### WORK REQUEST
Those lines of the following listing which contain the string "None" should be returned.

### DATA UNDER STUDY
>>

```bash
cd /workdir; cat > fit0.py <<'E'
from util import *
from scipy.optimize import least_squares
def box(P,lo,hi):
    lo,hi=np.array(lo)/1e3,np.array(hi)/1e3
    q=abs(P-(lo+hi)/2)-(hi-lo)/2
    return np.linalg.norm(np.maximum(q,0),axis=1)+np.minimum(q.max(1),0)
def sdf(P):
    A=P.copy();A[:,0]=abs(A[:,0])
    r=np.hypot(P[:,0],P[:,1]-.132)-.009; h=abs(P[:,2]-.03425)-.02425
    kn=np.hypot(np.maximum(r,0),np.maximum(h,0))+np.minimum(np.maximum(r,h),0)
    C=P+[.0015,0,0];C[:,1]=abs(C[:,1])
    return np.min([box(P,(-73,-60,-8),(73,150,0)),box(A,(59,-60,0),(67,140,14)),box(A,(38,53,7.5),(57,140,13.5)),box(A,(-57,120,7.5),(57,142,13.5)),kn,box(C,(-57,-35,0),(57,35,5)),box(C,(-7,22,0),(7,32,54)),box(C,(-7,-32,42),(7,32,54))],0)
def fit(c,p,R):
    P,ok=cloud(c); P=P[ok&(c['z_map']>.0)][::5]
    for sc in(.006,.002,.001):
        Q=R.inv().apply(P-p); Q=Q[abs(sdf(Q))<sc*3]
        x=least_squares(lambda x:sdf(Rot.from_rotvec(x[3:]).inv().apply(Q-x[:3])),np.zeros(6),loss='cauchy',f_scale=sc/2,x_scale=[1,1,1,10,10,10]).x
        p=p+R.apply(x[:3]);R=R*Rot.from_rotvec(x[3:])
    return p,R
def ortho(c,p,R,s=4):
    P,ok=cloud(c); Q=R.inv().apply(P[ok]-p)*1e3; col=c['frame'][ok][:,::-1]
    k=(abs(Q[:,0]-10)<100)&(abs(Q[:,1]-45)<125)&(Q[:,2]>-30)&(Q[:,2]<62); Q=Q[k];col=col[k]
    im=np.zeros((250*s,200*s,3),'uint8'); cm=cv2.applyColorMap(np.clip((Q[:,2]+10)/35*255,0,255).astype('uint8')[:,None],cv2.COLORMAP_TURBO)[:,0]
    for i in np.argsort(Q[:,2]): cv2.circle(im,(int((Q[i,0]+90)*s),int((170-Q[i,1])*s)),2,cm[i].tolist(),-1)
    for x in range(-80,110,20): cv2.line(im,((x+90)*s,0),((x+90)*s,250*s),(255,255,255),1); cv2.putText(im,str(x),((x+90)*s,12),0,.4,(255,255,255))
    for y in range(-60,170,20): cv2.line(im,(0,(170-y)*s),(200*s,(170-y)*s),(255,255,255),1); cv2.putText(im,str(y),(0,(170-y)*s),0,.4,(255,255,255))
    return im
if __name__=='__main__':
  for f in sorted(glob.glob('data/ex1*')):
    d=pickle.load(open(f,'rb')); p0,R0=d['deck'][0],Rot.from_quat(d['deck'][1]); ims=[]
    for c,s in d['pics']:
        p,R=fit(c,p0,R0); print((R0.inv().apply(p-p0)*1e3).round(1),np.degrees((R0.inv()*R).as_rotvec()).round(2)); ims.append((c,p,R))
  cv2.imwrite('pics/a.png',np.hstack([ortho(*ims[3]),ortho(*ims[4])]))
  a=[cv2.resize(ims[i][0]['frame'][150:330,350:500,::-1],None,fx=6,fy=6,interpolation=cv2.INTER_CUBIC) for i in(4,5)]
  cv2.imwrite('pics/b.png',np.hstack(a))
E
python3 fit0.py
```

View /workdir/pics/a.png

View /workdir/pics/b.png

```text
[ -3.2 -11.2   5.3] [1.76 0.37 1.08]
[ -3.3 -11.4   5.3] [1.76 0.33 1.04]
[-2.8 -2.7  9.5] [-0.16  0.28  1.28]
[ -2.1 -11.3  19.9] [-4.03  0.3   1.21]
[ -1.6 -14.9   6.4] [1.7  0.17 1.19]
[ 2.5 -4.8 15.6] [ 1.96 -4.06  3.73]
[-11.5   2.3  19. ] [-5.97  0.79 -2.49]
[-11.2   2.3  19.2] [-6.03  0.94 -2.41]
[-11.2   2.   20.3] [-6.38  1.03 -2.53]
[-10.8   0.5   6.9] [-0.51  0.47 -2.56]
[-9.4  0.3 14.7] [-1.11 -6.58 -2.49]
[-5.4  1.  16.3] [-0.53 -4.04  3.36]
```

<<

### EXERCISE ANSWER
    im=np.zeros((250*s,200*s,3),'uint8'); cm=cv2.applyColorMap(np.clip((Q[:,2]+10)/35*255,0,255).astype('uint8')[:,None],cv2.COLORMAP_TURBO)[:,0]
  a=[cv2.resize(ims[i][0]['frame'][150:330,350:500,::-1],None,fx=6,fy=6,interpolation=cv2.INTER_CUBIC) for i in(4,5)]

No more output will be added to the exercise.